Most observers expect the Frankfurt-based institutio­n to chart a path to the exit from its ‘quantitati­ve easing’ (QE) mass bond-buying programme at one of its four remaining meetings in 2017.

That will make a press conference on Thursday ‘a balancing act that requires all of Draghi’s verbal acrobatic skills’, said analyst Carsten Brzeski of ING Diba bank, as the ECB must prime the markets for an end to QE, but also be careful not to sow panic.

Along with historic low interest rates and cheap loans to banks, the ECB’s monthly purchases of € 60bn of government and corporate bonds are designed to pump cash into the economy, powering growth and pushing up prices.

While inflation is still sluggish, economic growth in the 19 nation eurozone has picked up strongly enough to dispel the fears of deflation that had prompted policy- makers to launch the scheme.

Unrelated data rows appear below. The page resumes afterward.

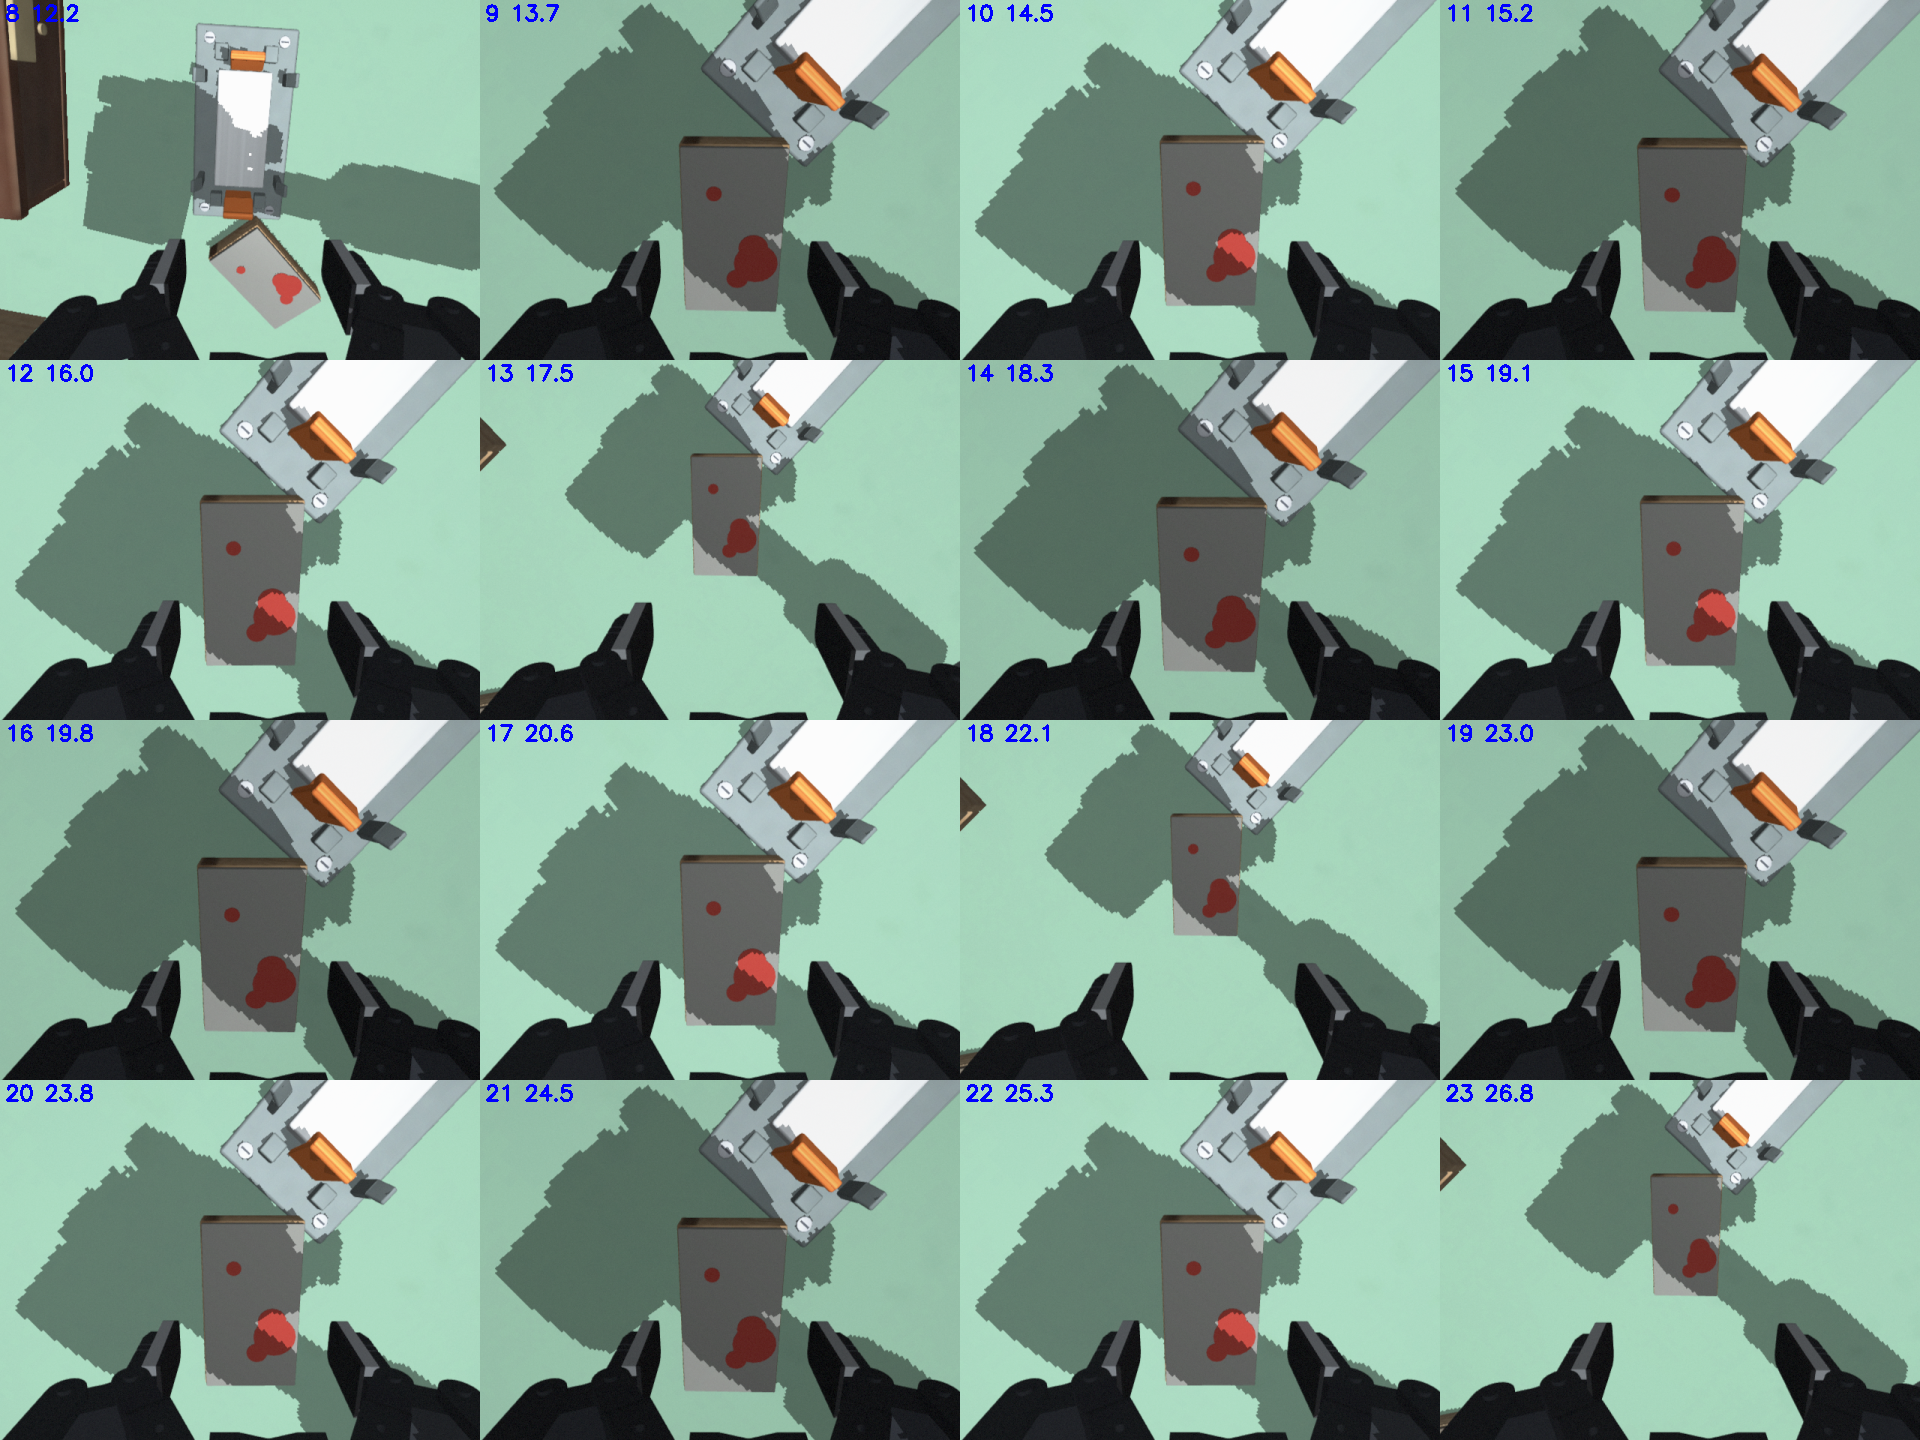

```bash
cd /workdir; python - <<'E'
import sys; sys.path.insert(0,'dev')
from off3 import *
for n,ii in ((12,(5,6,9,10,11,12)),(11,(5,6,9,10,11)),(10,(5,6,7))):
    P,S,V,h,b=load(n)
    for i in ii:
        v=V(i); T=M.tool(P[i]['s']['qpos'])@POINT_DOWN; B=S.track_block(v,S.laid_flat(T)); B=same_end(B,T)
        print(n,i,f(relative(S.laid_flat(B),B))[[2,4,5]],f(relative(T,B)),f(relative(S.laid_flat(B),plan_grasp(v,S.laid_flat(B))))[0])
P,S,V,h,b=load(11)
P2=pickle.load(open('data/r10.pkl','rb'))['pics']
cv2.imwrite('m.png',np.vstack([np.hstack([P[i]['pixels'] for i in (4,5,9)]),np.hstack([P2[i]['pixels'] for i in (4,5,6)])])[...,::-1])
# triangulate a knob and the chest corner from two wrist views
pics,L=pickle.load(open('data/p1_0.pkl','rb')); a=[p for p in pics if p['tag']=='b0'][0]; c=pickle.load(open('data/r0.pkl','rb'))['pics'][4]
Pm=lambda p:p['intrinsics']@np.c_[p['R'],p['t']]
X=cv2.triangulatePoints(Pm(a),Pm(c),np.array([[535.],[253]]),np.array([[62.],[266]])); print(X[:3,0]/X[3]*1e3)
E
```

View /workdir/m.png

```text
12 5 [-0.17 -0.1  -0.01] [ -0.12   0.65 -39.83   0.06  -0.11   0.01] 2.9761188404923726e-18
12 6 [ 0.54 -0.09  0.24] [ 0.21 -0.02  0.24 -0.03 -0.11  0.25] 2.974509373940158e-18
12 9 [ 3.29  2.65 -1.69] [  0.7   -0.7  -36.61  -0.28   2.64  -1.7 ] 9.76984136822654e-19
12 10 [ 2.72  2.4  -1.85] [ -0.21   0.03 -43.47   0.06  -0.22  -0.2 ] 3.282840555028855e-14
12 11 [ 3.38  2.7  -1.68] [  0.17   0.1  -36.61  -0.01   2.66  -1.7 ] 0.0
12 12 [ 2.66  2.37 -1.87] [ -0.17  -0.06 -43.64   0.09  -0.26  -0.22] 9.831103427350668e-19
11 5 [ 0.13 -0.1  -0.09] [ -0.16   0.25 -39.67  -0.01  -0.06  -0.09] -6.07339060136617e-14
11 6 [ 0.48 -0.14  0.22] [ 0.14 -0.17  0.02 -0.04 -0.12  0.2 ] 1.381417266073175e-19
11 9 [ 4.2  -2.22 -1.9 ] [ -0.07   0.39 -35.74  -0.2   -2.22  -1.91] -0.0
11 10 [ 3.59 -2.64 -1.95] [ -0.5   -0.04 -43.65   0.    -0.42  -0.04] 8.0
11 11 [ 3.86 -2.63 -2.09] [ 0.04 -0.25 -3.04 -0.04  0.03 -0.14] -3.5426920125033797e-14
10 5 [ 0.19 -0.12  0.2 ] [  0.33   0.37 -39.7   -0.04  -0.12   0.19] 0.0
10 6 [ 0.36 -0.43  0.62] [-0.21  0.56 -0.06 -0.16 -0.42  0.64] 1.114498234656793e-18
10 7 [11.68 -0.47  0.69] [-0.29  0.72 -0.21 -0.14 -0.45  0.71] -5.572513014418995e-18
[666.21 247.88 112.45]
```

And the ECB could soon reach technical limits to its bond-buying that will make the already controvers­ial programme even more difficult to continue much beyond the present cut-off point in December.

Such signs mean investors are on high alert for signals from the central bank, sensitive to even the tiniest changes in governors’ carefully-weighed statements on ‘forward guidance’.

At a meeting in June, policymake­rs chose to remove a suggestion that interest rates could be lowered still further if necessary from their regular statement.

That was seen by many as the first hint that the ECB would begin adjusting its policy as economic growth gathers pace.

Despite the risks, the ECB ‘will probably be prepared to accept a moderate financial market impact now in order to avoid much sharper moves when the time to taper finally comes’, economist Jennifer McKeown of Capital Economics said.

That could see Draghi renewing his optimistic assessment of eurozone prospects on Thursday, but refraining from more concrete changes for the moment, she argued.